Lafayette smirks. "Mon Cher Laurens, we shall all be glad of such a purpose."

"We may wait until tomorrow morning," Hamilton says. "Give your men time to ready and all supplies possible to be gathered."

"Oui." Lafayette looks up at Gimat. "Donne ordre pour de telles preparations. Je veux tous les aliments, vêtements et munitions." He looks down at Laurens and Hamilton once more as Gimat descends the stairs, trading his rifle to another man. "And you both? Êtes–vous bien?"

"We are now," Hamilton replies, his eyes shifting to Laurens and his hand straying over the ripped cloth on Laurens' arm.

Suddenly Laurens notices a sound; it is faint but it carries over the winter stillness. Laurens begins to smile as the sound grows, far off but continuous.

"What is that?" Lafayette asks with a frown. "It sounds…"

"Like drums," Laurens finishes for Lafayette.

"And fife," Hamilton adds.

Lafayette stares at them still in confusion. "What does it mean?"

It means General Greene has completed his mission. It means Gibbs and his men have secured the north. It means more of their men wait across the Schuylkill River.

"It means," Laurens says. "We are not alone."


The following day, Laurens, Hamilton and Lafayette travel with their troop of two hundred back along Valley Road to General Washington's headquarters. They avoid any large mass of undead along their way, snipers and swords guarding the outsides of their column to pick off any dead staggering near. When they arrive at the His Excellency's gates, Harrison meets them there grinning wide.
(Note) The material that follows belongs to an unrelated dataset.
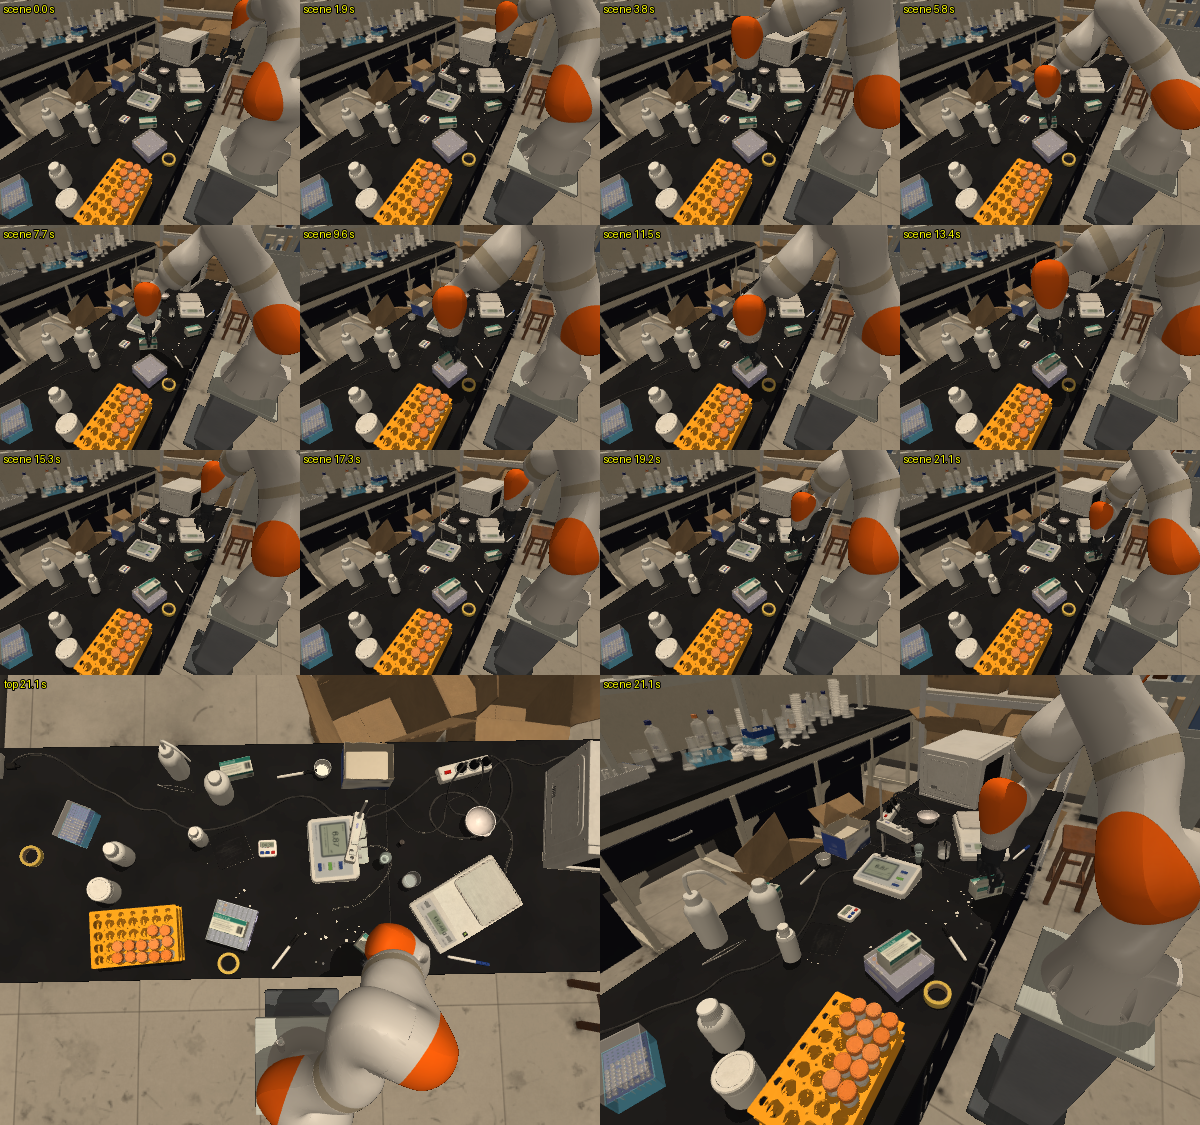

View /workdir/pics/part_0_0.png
General Washington marches out almost immediately, grasping Lafayette's hand with such elation on his face.

"It is good to see you back and alive!" Harrison gasps as General Washington leads Lafayette inside the house, still holding fast to Lafayette's arm. "And you will be amazed at what you shall find beyond the river."

"All returned alive?" Hamilton asks.

"Wayne and Greene?" Laurens continues.

"How many?"

"What is our plan?"

"What does the General say?"

Harrison holds up his hands so they quiet. He smirks at them. "More than two thousand men."
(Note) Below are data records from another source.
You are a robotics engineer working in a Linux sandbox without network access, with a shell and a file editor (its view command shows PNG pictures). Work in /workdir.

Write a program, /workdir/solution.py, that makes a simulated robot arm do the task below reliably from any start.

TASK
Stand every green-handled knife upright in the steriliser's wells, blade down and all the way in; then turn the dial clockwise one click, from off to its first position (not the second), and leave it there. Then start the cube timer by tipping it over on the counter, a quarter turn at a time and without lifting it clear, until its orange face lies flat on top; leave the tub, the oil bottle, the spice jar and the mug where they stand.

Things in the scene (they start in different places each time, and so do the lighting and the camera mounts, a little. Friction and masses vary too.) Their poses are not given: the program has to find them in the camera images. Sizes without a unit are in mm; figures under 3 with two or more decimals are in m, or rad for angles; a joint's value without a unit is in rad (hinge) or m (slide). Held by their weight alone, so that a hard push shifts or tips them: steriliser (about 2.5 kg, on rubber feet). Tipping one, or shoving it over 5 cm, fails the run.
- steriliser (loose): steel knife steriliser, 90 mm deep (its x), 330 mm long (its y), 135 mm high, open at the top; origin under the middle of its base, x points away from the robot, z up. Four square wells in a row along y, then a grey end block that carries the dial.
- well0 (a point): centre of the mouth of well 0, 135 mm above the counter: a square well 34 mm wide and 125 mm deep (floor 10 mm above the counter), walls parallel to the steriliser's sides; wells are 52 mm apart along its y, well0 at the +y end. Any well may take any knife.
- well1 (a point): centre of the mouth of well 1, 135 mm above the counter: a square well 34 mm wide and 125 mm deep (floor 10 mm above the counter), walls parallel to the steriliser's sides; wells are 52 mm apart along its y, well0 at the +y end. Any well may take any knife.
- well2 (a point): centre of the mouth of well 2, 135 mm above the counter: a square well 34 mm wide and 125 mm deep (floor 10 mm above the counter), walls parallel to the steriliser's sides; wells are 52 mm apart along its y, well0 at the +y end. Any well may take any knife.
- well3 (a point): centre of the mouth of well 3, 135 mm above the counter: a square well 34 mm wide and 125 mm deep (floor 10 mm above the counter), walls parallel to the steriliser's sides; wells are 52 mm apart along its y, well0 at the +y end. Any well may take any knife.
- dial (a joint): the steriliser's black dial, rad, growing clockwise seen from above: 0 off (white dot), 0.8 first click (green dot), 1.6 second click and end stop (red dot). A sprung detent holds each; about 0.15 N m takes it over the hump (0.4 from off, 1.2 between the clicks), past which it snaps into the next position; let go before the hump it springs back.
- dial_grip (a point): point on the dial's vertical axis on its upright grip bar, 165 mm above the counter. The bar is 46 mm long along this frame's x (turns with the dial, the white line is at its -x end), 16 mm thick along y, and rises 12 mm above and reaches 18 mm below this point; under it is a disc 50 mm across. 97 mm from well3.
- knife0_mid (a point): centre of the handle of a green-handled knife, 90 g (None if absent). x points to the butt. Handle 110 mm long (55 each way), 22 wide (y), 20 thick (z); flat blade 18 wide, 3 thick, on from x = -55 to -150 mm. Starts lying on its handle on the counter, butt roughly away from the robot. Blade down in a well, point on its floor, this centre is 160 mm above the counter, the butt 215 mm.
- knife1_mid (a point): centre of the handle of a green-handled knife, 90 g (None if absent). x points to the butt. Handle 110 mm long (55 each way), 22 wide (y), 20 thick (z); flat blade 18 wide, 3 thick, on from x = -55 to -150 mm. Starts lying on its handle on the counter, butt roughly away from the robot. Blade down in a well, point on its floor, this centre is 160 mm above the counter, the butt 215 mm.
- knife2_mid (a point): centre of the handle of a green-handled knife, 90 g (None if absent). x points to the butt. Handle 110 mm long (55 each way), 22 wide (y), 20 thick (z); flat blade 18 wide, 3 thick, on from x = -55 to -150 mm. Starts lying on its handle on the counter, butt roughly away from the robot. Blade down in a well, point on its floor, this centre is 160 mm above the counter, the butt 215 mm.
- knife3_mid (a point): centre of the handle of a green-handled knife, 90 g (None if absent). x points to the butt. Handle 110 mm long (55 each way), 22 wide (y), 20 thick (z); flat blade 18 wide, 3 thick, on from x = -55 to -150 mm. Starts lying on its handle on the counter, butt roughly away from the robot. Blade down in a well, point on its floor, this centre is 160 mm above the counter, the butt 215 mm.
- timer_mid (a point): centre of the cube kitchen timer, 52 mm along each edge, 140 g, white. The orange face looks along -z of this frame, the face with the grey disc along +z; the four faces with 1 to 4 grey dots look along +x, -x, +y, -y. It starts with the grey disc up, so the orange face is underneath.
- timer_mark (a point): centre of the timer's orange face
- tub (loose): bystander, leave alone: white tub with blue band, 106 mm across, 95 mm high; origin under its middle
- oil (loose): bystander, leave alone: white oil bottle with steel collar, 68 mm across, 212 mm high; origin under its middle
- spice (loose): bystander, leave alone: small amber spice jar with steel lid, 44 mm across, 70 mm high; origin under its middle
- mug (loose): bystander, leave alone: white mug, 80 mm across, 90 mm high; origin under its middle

"What?" Laurens gasps in surprise – a sight less than their army had been but more than they could have hoped for with the decimation from such undead attacks.

"Fort Huntington, the Commissary, even some of the entrenchments." Harrison grins. "More men finding more endurance than we would believe. They are here, more behind you I see, and we have a chance."

"A chance at what?" Hamilton asks. "Do we think to clear our encampment?"

Harrison shakes his head, glancing back at headquarters. All three men look at General Washington standing tall and resolute in the door. Harrison says, "We make for Philadelphia."